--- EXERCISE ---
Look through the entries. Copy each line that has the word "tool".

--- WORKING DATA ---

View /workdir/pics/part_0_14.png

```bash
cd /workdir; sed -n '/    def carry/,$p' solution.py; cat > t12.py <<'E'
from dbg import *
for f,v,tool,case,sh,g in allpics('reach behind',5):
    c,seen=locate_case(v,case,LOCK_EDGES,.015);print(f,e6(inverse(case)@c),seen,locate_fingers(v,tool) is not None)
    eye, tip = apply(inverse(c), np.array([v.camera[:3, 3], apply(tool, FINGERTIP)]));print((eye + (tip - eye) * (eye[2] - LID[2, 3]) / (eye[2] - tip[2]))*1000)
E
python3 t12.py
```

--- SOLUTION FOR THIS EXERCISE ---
for f,v,tool,case,sh,g in allpics('reach behind',5):
    c,seen=locate_case(v,case,LOCK_EDGES,.015);print(f,e6(inverse(case)@c),seen,locate_fingers(v,tool) is not None)
    eye, tip = apply(inverse(c), np.array([v.camera[:3, 3], apply(tool, FINGERTIP)]));print((eye + (tip - eye) * (eye[2] - LID[2, 3]) / (eye[2] - tip[2]))*1000)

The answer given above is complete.